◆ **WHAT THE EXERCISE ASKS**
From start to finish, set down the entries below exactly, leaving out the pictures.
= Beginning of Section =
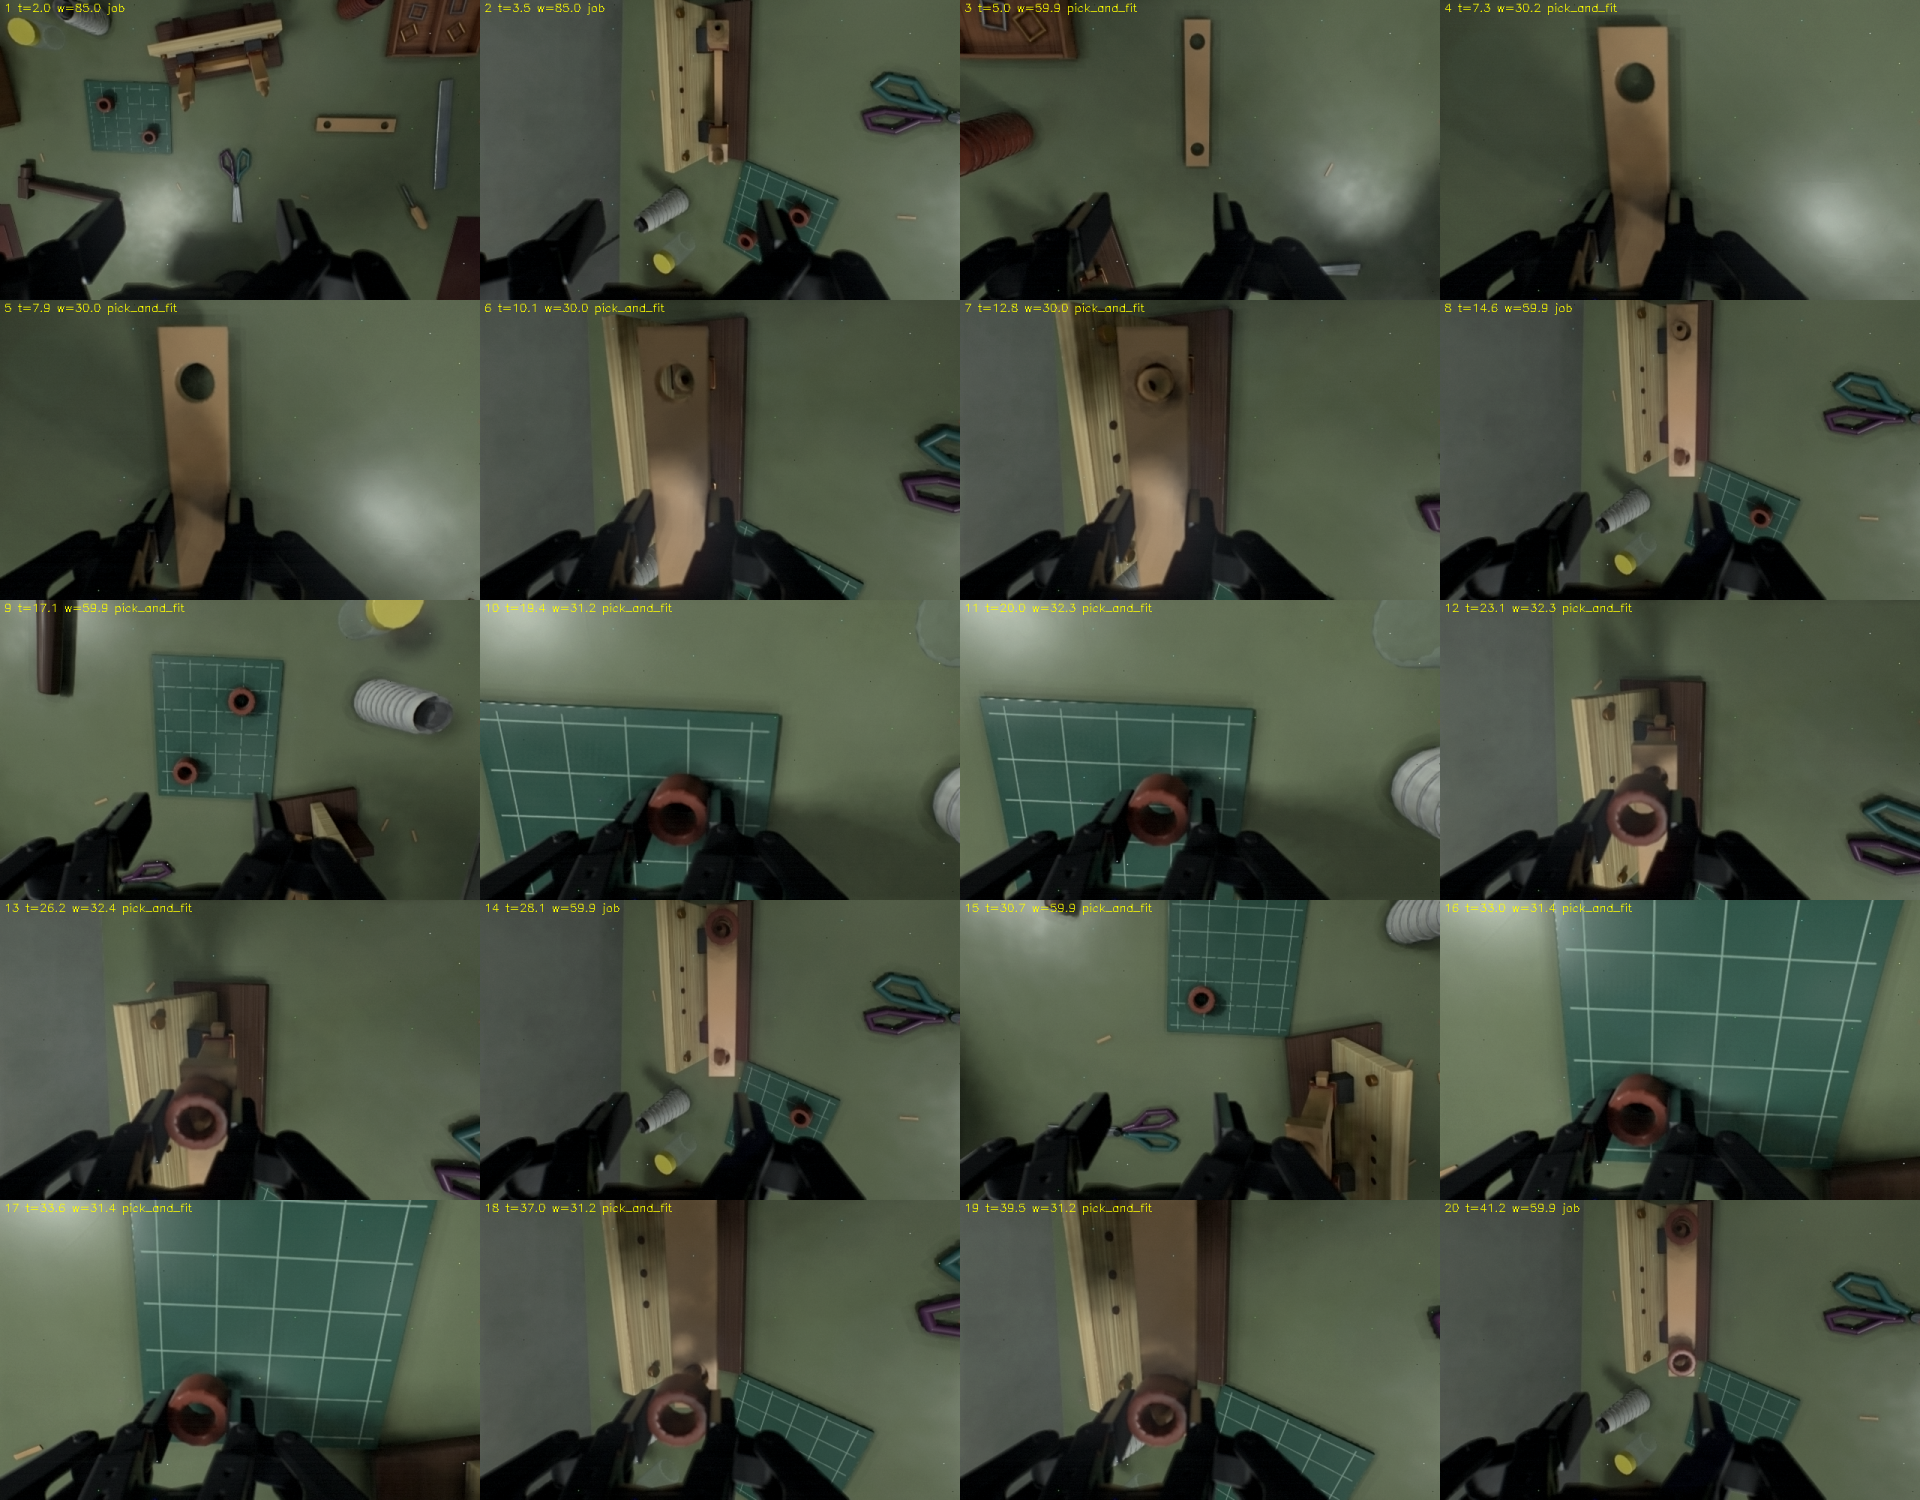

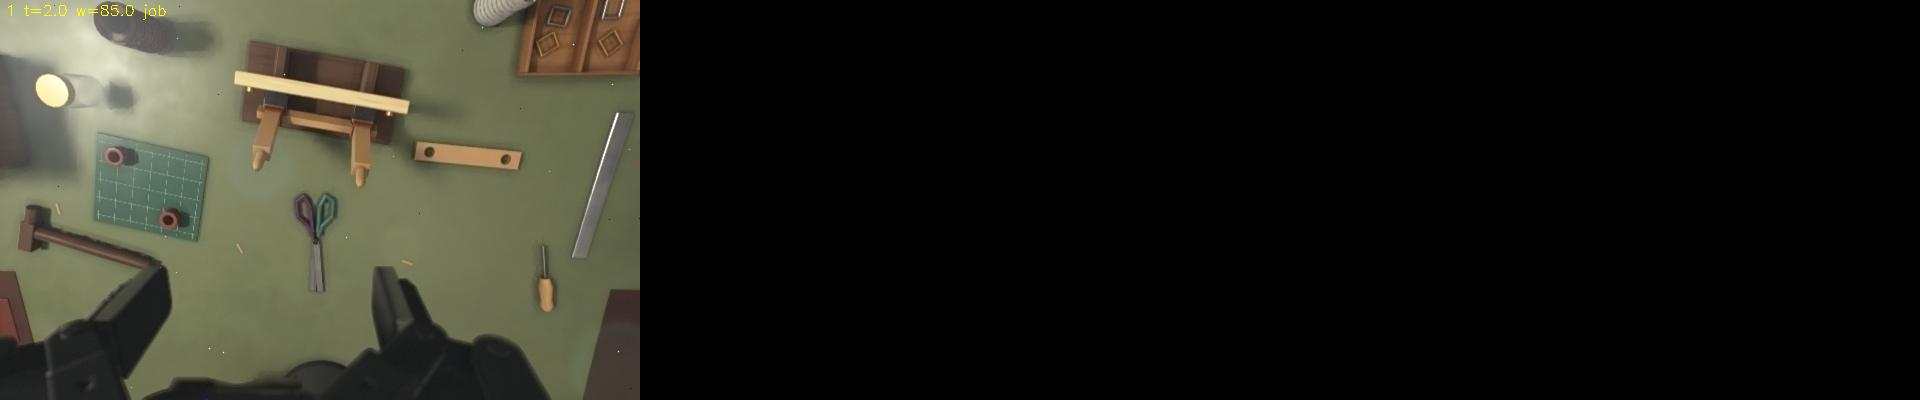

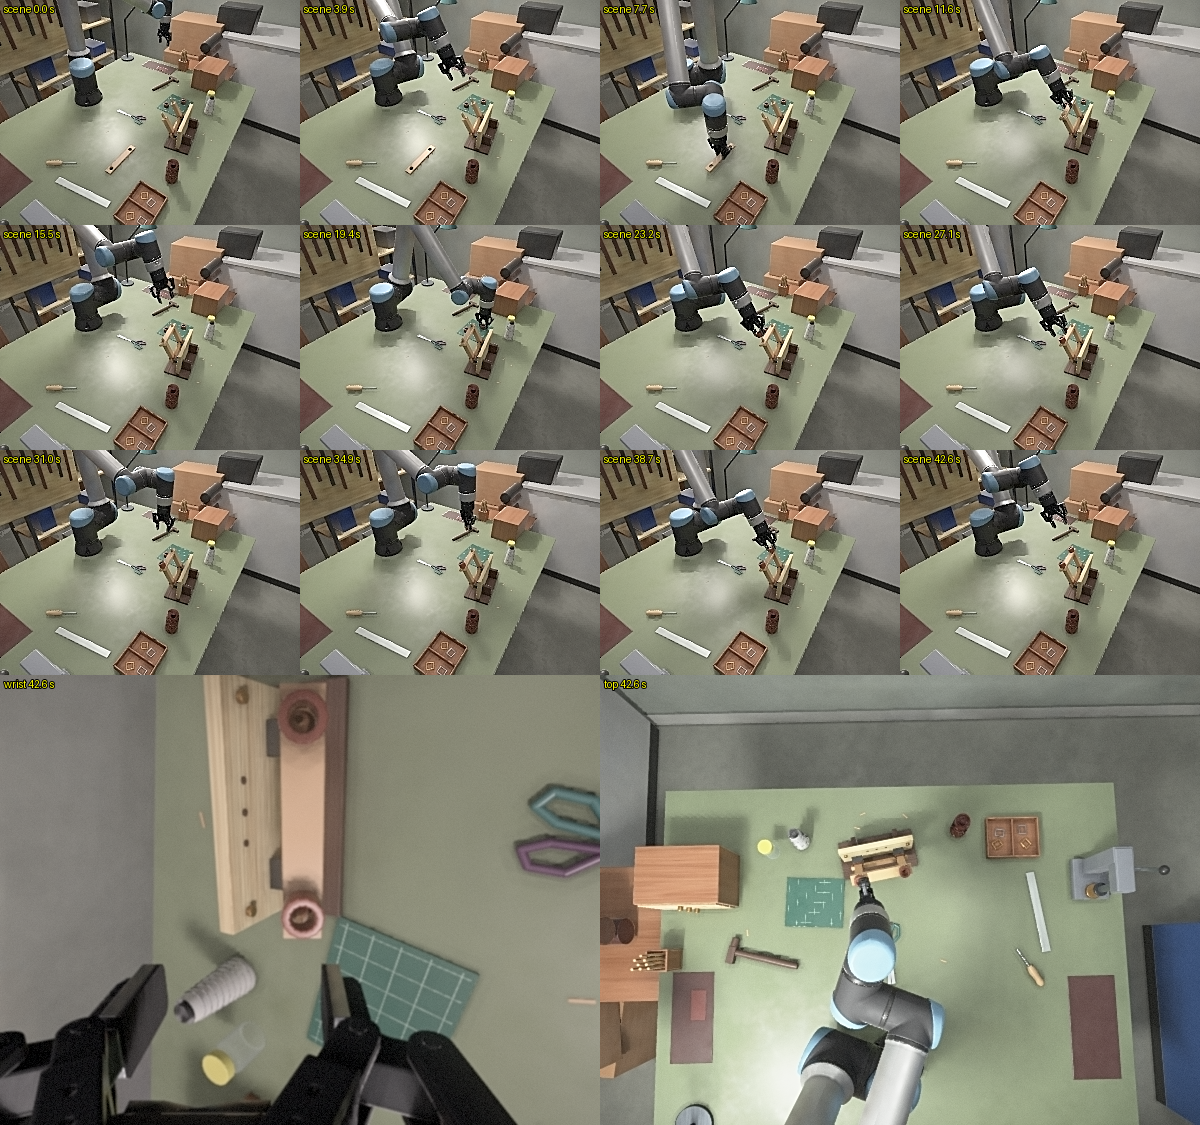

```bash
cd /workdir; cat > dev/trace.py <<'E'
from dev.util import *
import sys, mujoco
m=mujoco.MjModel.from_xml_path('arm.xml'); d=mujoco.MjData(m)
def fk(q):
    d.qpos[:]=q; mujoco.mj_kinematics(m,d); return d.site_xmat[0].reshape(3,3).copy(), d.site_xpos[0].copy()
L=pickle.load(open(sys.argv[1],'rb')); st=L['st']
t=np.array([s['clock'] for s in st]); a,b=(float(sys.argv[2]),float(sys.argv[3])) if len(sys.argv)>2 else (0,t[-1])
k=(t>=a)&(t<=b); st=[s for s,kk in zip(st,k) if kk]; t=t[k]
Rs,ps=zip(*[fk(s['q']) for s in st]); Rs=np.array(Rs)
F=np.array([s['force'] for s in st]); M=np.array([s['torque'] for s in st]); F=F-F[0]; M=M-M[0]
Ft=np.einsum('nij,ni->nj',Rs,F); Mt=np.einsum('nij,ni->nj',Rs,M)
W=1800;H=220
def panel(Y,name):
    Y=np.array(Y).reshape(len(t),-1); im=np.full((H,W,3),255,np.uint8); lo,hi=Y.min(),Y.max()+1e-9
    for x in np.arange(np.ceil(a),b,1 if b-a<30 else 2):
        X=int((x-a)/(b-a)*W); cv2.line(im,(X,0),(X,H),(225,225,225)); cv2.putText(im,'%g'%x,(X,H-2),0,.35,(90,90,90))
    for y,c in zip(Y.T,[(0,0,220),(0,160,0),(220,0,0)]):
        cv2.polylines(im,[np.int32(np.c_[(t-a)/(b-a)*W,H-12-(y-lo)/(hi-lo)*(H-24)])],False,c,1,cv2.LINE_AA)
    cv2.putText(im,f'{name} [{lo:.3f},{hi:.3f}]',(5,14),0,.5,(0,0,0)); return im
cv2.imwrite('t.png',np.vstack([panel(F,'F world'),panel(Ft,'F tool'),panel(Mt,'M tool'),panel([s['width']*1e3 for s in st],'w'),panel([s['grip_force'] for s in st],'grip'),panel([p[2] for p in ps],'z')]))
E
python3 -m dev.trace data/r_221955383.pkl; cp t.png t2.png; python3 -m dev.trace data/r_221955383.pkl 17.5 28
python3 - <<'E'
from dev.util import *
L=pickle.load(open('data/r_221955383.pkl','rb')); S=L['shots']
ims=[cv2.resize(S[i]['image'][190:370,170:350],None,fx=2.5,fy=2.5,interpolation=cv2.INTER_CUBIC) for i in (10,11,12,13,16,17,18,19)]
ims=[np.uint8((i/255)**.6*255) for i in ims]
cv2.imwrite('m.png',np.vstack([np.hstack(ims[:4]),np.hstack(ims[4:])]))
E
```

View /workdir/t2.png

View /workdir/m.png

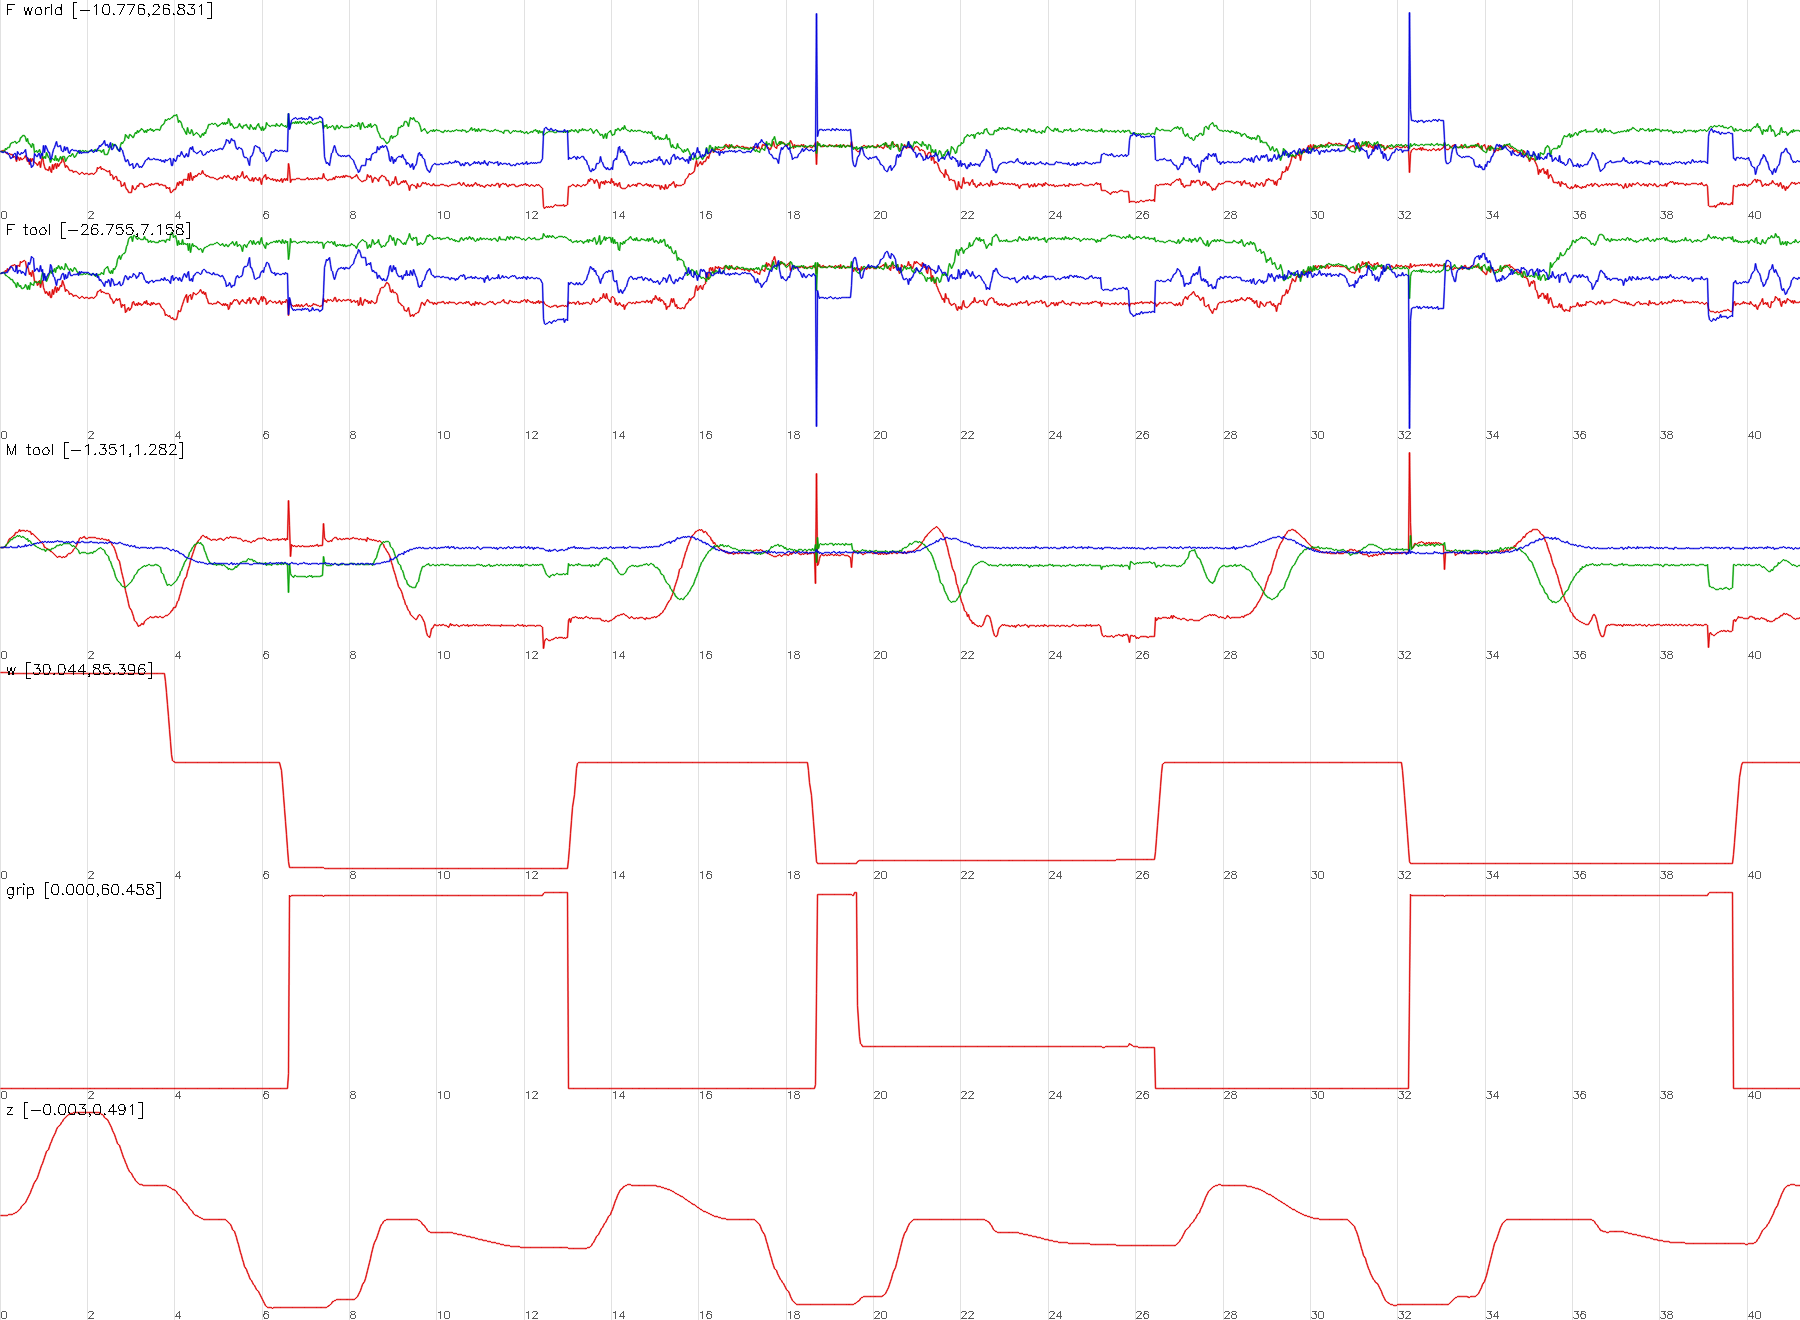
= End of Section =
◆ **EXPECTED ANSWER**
```bash
cd /workdir; cat > dev/trace.py <<'E'
from dev.util import *
import sys, mujoco
m=mujoco.MjModel.from_xml_path('arm.xml'); d=mujoco.MjData(m)
def fk(q):
    d.qpos[:]=q; mujoco.mj_kinematics(m,d); return d.site_xmat[0].reshape(3,3).copy(), d.site_xpos[0].copy()
L=pickle.load(open(sys.argv[1],'rb')); st=L['st']
t=np.array([s['clock'] for s in st]); a,b=(float(sys.argv[2]),float(sys.argv[3])) if len(sys.argv)>2 else (0,t[-1])
k=(t>=a)&(t<=b); st=[s for s,kk in zip(st,k) if kk]; t=t[k]
Rs,ps=zip(*[fk(s['q']) for s in st]); Rs=np.array(Rs)
F=np.array([s['force'] for s in st]); M=np.array([s['torque'] for s in st]); F=F-F[0]; M=M-M[0]
Ft=np.einsum('nij,ni->nj',Rs,F); Mt=np.einsum('nij,ni->nj',Rs,M)
W=1800;H=220
def panel(Y,name):
    Y=np.array(Y).reshape(len(t),-1); im=np.full((H,W,3),255,np.uint8); lo,hi=Y.min(),Y.max()+1e-9
    for x in np.arange(np.ceil(a),b,1 if b-a<30 else 2):
        X=int((x-a)/(b-a)*W); cv2.line(im,(X,0),(X,H),(225,225,225)); cv2.putText(im,'%g'%x,(X,H-2),0,.35,(90,90,90))
    for y,c in zip(Y.T,[(0,0,220),(0,160,0),(220,0,0)]):
        cv2.polylines(im,[np.int32(np.c_[(t-a)/(b-a)*W,H-12-(y-lo)/(hi-lo)*(H-24)])],False,c,1,cv2.LINE_AA)
    cv2.putText(im,f'{name} [{lo:.3f},{hi:.3f}]',(5,14),0,.5,(0,0,0)); return im
cv2.imwrite('t.png',np.vstack([panel(F,'F world'),panel(Ft,'F tool'),panel(Mt,'M tool'),panel([s['width']*1e3 for s in st],'w'),panel([s['grip_force'] for s in st],'grip'),panel([p[2] for p in ps],'z')]))
E
python3 -m dev.trace data/r_221955383.pkl; cp t.png t2.png; python3 -m dev.trace data/r_221955383.pkl 17.5 28
python3 - <<'E'
from dev.util import *
L=pickle.load(open('data/r_221955383.pkl','rb')); S=L['shots']
ims=[cv2.resize(S[i]['image'][190:370,170:350],None,fx=2.5,fy=2.5,interpolation=cv2.INTER_CUBIC) for i in (10,11,12,13,16,17,18,19)]
ims=[np.uint8((i/255)**.6*255) for i in ims]
cv2.imwrite('m.png',np.vstack([np.hstack(ims[:4]),np.hstack(ims[4:])]))
E
```

View /workdir/t2.png

View /workdir/m.png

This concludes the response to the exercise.